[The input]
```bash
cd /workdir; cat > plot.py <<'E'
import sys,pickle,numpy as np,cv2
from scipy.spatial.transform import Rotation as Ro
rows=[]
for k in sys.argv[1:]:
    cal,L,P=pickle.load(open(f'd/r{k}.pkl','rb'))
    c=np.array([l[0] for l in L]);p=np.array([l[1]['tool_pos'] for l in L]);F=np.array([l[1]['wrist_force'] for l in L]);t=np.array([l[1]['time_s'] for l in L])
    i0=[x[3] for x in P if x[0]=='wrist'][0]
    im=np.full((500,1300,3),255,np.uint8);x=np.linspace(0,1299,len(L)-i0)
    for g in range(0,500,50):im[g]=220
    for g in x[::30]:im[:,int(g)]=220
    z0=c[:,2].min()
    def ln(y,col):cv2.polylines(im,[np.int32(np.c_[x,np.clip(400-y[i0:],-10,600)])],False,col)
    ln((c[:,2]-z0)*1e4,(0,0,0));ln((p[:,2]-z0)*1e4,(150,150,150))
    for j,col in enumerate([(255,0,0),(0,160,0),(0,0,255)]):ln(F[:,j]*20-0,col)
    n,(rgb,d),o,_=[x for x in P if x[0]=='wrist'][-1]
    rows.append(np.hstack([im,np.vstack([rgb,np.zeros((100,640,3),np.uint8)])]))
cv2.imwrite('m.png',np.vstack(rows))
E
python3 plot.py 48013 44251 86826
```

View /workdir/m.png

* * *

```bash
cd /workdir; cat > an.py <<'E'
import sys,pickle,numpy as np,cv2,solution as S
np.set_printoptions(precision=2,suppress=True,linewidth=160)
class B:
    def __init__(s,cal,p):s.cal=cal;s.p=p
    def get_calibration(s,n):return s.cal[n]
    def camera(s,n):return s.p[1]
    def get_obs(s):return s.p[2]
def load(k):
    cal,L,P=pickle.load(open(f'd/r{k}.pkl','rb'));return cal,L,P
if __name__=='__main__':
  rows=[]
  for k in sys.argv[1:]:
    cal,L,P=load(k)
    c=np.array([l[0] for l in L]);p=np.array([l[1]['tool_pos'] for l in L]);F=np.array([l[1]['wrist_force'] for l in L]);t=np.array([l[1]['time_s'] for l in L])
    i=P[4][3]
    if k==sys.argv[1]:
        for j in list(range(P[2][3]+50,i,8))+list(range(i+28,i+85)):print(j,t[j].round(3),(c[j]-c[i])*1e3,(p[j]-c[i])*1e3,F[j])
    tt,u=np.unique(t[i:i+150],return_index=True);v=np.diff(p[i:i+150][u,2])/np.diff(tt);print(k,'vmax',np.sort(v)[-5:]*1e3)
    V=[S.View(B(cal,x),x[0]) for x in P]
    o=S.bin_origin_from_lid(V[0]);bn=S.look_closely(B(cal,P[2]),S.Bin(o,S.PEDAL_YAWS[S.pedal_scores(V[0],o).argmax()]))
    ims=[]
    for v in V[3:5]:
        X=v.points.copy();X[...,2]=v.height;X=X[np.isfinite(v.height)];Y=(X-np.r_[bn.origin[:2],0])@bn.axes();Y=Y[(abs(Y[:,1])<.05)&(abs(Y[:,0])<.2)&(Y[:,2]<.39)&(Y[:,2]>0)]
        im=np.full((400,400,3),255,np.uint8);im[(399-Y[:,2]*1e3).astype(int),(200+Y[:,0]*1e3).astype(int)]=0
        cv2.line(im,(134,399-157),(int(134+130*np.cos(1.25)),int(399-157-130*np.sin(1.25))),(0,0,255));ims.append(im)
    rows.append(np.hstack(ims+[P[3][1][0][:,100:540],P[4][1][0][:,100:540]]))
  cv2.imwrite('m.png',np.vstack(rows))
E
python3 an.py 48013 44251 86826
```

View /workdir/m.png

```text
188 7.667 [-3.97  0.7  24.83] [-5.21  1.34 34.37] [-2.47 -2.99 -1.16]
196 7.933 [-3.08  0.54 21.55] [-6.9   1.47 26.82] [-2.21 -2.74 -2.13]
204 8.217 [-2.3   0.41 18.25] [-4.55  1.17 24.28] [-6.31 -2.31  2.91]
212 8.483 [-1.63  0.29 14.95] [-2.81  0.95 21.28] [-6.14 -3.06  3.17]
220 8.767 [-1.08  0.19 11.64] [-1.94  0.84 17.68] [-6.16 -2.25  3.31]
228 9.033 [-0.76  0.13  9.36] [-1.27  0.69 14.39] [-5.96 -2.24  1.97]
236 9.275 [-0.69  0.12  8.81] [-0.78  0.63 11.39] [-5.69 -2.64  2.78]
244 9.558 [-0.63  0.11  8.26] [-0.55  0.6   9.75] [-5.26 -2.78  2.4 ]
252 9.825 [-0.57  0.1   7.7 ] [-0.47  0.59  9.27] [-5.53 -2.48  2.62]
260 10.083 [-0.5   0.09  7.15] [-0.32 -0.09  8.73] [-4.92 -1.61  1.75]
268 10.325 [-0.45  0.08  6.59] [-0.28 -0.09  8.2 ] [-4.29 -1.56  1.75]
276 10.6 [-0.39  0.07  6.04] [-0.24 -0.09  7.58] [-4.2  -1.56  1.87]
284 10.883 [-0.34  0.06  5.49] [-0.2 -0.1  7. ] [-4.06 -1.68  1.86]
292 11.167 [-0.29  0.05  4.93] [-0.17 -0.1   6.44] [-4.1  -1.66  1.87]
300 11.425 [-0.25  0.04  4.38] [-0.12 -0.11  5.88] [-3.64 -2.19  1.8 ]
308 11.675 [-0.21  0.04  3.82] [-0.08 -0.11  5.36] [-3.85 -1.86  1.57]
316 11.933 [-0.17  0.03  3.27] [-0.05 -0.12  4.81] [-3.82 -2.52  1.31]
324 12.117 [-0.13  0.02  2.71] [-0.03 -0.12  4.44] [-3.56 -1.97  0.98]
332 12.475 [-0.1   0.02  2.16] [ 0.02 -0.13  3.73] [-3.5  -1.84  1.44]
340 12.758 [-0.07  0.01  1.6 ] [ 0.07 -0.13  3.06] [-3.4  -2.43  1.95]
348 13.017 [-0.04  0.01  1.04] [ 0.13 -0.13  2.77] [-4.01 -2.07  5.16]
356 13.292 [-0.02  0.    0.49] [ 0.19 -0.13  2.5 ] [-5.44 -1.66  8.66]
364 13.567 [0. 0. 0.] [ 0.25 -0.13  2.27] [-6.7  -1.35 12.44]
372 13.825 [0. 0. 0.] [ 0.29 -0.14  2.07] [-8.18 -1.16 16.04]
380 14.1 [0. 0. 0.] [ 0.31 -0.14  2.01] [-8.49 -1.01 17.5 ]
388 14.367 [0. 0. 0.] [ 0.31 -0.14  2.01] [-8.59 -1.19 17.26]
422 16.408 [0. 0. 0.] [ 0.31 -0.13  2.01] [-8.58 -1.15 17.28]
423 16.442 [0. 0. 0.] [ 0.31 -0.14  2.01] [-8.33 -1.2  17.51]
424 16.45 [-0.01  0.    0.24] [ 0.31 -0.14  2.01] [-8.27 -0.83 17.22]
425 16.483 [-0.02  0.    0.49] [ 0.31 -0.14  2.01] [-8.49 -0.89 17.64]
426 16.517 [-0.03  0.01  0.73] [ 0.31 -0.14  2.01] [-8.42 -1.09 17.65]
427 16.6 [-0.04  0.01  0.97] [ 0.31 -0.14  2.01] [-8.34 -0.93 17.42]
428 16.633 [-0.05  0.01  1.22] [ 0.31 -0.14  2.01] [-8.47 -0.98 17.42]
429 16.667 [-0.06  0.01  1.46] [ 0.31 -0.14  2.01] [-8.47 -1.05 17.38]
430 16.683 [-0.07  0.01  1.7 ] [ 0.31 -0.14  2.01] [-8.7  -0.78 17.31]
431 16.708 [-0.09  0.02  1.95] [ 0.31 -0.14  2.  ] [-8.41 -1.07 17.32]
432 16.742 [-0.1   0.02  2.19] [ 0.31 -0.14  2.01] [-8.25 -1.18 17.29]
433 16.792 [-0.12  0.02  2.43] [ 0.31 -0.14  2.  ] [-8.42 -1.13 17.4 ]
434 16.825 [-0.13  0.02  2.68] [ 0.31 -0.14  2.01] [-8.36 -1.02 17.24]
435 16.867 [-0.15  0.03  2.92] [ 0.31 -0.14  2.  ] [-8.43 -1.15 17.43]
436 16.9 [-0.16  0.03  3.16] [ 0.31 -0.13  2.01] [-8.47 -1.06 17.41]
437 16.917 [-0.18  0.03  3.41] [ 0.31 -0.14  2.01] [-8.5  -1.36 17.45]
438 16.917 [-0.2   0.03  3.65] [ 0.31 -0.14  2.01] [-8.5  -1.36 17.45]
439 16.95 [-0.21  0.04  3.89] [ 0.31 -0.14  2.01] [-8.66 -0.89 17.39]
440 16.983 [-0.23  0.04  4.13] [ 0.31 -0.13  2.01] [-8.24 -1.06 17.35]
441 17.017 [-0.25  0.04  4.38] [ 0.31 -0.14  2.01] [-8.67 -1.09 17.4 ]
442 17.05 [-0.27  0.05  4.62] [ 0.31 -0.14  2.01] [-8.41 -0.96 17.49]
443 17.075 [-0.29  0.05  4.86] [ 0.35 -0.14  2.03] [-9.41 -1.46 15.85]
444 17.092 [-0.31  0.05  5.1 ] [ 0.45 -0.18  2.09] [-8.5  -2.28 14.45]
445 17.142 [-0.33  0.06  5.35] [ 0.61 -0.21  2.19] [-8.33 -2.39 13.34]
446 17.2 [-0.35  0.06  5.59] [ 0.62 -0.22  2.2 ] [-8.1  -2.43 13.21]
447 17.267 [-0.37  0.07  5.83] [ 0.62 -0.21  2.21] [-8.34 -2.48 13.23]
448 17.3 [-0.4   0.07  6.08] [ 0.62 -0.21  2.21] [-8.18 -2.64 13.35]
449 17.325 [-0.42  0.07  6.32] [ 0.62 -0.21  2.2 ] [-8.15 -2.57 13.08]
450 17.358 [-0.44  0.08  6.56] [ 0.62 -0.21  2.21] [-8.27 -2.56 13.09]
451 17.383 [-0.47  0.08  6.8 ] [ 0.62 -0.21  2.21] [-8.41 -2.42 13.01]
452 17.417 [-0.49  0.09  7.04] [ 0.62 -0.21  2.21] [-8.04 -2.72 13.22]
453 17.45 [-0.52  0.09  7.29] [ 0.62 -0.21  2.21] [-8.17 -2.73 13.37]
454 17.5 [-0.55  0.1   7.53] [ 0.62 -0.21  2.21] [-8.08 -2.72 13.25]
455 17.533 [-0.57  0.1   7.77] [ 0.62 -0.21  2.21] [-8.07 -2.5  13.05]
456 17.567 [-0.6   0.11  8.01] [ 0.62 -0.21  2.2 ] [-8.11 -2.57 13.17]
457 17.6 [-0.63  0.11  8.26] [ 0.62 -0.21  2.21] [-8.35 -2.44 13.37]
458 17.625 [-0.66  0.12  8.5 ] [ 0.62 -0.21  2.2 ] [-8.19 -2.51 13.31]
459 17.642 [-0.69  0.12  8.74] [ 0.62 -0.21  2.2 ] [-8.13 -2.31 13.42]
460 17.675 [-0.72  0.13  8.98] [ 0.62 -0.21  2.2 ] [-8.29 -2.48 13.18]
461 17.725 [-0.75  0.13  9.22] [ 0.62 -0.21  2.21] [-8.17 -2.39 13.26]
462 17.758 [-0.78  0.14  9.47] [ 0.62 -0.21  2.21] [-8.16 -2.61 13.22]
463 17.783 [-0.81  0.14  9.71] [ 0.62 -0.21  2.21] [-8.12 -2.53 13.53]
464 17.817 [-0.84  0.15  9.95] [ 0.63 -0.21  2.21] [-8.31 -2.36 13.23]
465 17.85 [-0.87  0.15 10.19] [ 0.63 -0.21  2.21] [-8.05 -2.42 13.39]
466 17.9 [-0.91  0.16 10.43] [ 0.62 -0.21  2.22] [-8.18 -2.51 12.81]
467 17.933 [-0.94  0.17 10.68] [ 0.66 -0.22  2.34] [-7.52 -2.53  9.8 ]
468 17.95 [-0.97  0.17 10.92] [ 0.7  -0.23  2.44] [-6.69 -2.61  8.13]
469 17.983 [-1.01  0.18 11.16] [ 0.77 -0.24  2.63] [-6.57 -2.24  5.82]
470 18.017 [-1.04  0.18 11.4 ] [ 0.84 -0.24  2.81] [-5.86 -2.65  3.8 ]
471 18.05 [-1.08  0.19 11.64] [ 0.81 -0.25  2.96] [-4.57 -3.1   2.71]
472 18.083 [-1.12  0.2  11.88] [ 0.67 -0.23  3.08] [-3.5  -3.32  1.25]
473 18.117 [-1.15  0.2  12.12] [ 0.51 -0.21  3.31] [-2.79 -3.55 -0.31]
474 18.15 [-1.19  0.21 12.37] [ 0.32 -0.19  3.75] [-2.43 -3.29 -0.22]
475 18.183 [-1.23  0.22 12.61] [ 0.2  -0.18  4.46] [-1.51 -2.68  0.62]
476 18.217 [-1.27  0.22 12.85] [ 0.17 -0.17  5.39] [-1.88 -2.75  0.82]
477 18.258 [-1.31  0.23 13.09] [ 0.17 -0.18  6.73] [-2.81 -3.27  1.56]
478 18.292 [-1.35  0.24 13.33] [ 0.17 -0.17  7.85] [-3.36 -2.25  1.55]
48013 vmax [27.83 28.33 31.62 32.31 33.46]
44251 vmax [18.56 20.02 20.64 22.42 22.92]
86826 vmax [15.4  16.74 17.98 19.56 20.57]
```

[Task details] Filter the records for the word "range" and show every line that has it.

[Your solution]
    for g in range(0,500,50):im[g]=220
        for j in list(range(P[2][3]+50,i,8))+list(range(i+28,i+85)):print(j,t[j].round(3),(c[j]-c[i])*1e3,(p[j]-c[i])*1e3,F[j])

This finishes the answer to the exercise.